Withdrawing Consent Mid-Sex
Consenting to one sexual act is not consenting to sex carte blanche.
This is true both morally and legally. The 2003 case of People v. John Z cemented into law that consent is an individual's right and may be withdrawn at any point during a sexual act. If you tell your partner to stop and they ignore you, it is legally rape.
Knowing you possess the legal high ground should assuage uncertainty, but sometimes we discount our own consent. To achieve adequate communication, we have to better articulate what we do and do not enjoy. Oftentimes, it's easier to have this discussion outside the bedroom, perhaps aided by establishing a safe word or phrase. And while this level of planning isn't always possible, that's no reason to stay silent.
Communicate openly
Your pleasure and your comfort are just as important as your partner's. It doesn't matter if they made a long commute to see you or who paid for what. You are entitled to your bodily autonomy—it should never be overshadowed by someone else's preferences or fantasies. If you notice a negative emotion or thought mid-sex, examine it. It's tempting to wave away doubts or hold our tongues in hopes the sex will magically self-correct, but news flash: It won't.
Patterns become established and intensify, especially if assumptions are given room to flourish, so now is always the best time to speak up. And if that pattern has cropped up with a recurring partner, it's never too late to object.
Communication in sex is key, no matter how casual. Most of the time we make concessions in the hope of pleasing our partner, but sexual accommodation should never come at your own expense. Ideally, your partner would be tuned in to your nonverbal cues, but even with long-established partners, it's better to actively communicate. It's not unsexy to articulate boundaries—what's unsexy is feeling helpless or like an onlooker to your own sex life rather than a participant.
If your partner uses language you don't find appealing, especially in reference to you, tell them. It can be as easy as asking them to use another term or saying "no, thank you" to an invitation to a specific sex act. Hopefully saying this once is enough, but many times partners are so involved in their satisfaction that they need to be reminded. If you've repeated yourself to the point of frustration, let them know. Your boundaries override their wishes. If you don't feel like repeating yourself, you may want to consider getting separation.
Consent in consideration
A partner may suggest an unfamiliar, but not unwelcome, new sex act or kink. Honor your own indecision and give yourself time to consider the proposal. If the idea is exciting and you feel safe with this partner, explore something new while keeping in mind you can stop at any point.

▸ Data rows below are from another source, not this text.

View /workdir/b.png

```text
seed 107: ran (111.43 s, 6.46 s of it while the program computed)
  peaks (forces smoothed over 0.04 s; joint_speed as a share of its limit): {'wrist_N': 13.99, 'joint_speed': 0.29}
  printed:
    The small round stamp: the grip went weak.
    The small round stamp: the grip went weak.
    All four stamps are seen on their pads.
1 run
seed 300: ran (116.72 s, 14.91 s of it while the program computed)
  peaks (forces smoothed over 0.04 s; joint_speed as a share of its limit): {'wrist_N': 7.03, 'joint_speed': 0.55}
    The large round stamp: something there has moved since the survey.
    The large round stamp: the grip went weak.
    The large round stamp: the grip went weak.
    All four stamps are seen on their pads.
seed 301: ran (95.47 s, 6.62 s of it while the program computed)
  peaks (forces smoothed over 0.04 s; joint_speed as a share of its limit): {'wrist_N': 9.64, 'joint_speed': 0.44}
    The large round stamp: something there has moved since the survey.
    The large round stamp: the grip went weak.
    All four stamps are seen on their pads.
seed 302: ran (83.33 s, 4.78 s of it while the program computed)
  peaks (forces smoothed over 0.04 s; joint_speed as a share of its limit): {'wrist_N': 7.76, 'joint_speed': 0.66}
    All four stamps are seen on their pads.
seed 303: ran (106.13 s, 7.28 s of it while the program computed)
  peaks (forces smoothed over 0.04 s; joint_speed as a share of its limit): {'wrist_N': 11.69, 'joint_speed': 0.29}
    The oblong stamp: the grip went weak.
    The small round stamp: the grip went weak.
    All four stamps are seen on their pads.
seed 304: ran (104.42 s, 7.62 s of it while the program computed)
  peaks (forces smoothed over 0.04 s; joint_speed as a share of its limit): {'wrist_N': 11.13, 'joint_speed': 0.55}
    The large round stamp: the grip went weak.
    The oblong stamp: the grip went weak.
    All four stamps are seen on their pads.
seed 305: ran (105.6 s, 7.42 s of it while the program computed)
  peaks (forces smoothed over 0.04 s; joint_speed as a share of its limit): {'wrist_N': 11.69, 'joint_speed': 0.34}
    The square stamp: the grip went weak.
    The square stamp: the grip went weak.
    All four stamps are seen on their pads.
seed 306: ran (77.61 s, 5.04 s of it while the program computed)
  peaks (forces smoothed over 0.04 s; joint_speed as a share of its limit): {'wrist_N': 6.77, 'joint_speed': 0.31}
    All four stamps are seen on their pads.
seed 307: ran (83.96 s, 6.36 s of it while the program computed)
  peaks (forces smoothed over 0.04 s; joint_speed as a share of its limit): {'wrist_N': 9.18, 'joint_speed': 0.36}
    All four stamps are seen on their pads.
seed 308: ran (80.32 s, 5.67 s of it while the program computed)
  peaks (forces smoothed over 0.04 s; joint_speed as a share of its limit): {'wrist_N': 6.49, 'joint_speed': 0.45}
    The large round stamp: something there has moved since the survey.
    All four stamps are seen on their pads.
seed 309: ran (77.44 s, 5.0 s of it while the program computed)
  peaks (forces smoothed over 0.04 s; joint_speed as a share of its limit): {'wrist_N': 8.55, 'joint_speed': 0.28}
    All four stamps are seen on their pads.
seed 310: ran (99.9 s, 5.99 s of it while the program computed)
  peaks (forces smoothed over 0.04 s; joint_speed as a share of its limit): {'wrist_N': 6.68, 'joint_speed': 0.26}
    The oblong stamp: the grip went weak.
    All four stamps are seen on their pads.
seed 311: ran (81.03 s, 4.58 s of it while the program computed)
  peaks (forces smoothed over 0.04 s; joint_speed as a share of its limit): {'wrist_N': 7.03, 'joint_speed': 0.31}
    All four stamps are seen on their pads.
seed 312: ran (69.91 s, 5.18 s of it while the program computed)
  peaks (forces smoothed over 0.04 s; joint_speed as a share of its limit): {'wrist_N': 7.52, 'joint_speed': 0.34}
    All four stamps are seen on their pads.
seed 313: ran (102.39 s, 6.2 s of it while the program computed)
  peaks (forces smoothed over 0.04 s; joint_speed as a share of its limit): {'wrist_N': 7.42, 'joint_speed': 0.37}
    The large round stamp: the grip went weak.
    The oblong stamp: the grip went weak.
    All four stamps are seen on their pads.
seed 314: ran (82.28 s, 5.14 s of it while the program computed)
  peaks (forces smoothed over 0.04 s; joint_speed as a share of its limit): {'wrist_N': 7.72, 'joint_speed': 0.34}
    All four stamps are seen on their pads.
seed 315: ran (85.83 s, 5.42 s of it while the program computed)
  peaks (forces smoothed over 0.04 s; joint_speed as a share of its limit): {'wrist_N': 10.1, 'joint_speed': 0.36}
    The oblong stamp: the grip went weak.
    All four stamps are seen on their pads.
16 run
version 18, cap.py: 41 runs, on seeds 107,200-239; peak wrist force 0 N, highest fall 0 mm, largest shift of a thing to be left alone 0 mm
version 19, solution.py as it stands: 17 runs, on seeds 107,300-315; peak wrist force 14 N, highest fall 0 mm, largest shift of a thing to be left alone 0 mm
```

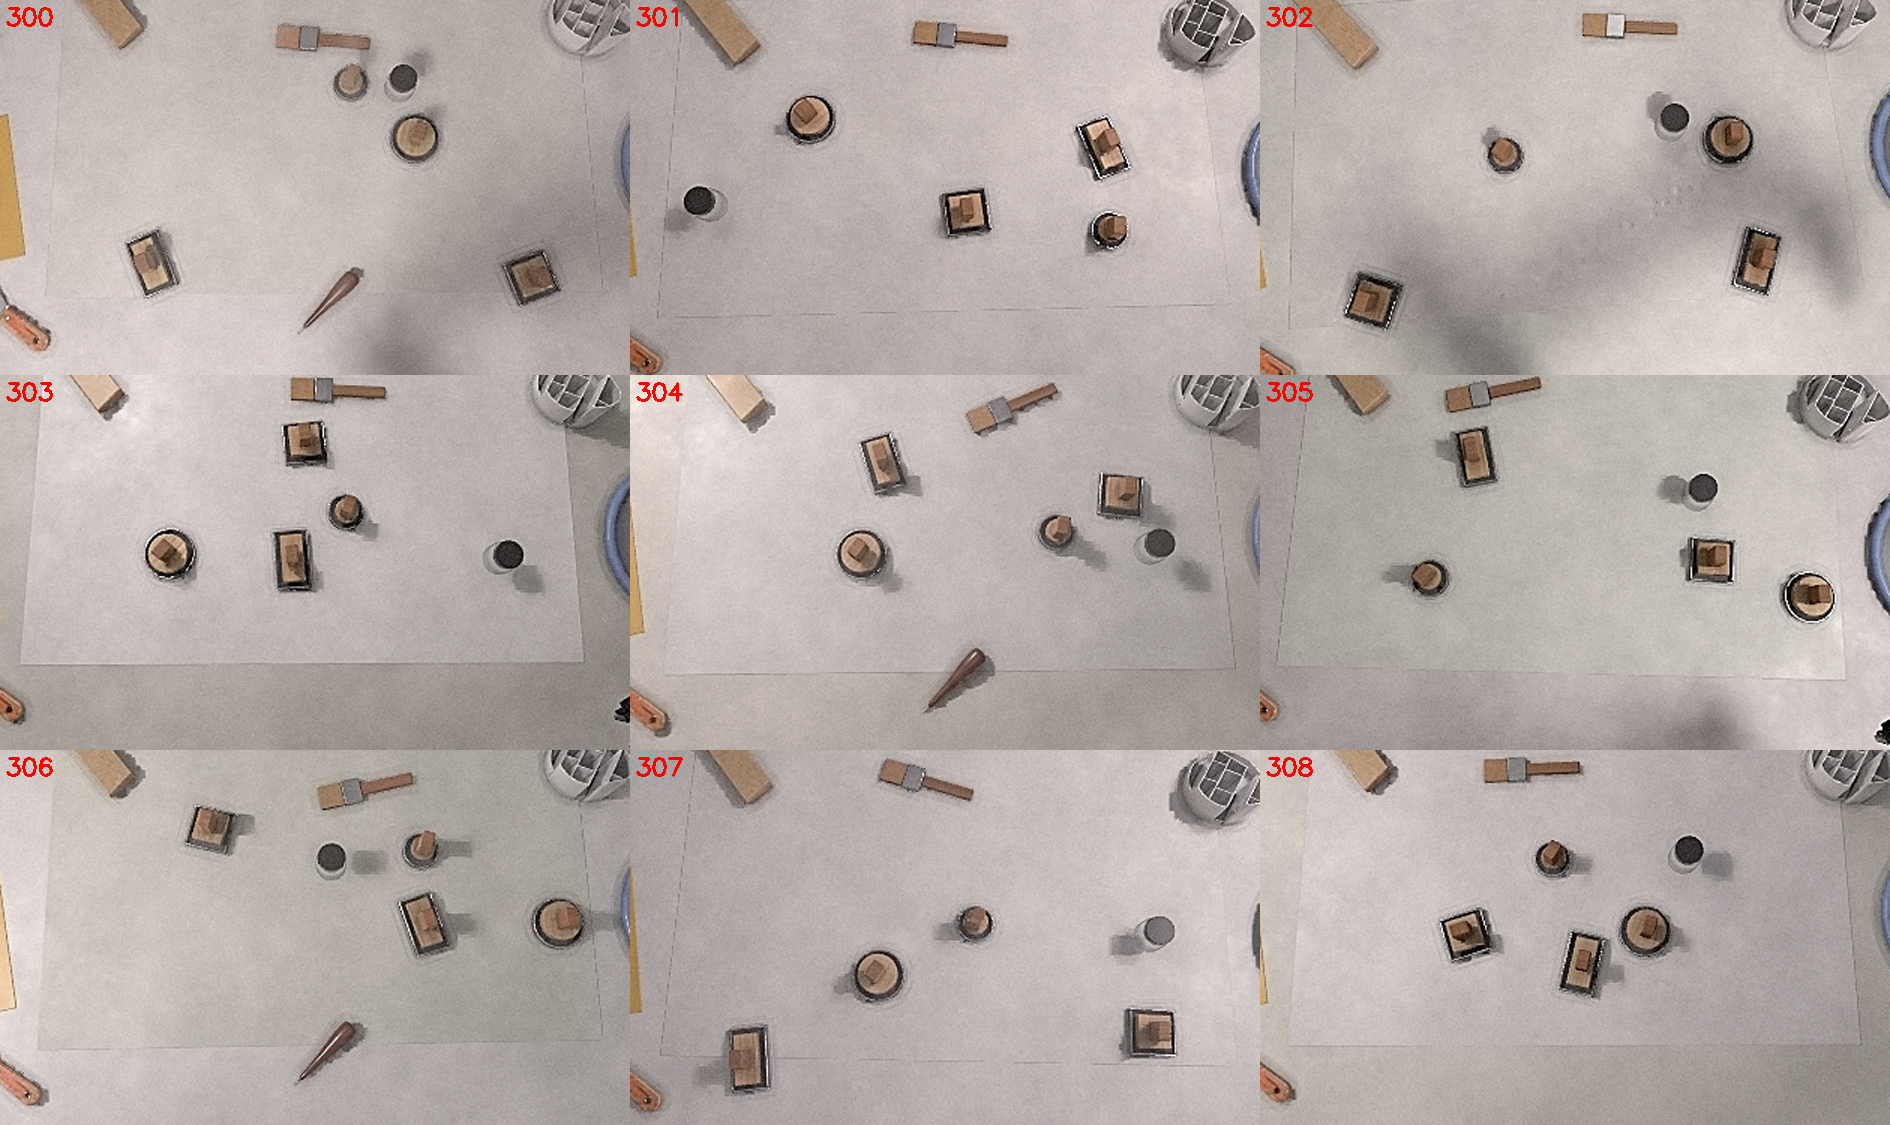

If the idea is hotter in theory than in practice, consider talking through the scenario. This kind of theoretical dirty talk may end up turning you on, which can turn into mutual masturbation or solo play with you and your partner(s) in the same room. If you're not comfortable with the kink, try navigating the encounter back toward your comfort zone.
Of course, any sexual encounter can derail, which can present a complicated and stressful situation, so it's important to remember what's most precious. If getting out means leaving behind a sock or other personal item, that's fine. You're more than likely going to be able to get your belongings back, and even if not, what matters most is your safety and well-being. Catch a breath of air to gather yourself and examine if you want to completely end the encounter or not. Maybe you just need a moment, or maybe now's the time to call a ride.
Take stock of how you feel emotionally and physically (for instance, unusual dryness or penile softness). Sometimes as a defense mechanism, our mind distances us from stressful experiences in what's known as dissociation. Trauma compounds, so if you've experienced sexual trauma in the past, then you may feel especially triggered or numb.
Physical cues, especially from your genitals, can be objectively read even if you are mentally checked out. Treat these conditions not as a problem to solve but a symptom to listen to. Your body doesn't lie, so find a way to have a moment alone with yourself and ask your body if this is right for you or not.
Often we become so wrapped up in wanting to facilitate a satisfying experience for someone else that we discount our own experience. The pressures of the moment distract from our first duty, which is to ourselves. Your body has been with you longer than any sexual partner, and you'll still be living with it long after. Honor yourself, stand up for yourself and remember: The bedroom is the best place to be bossy.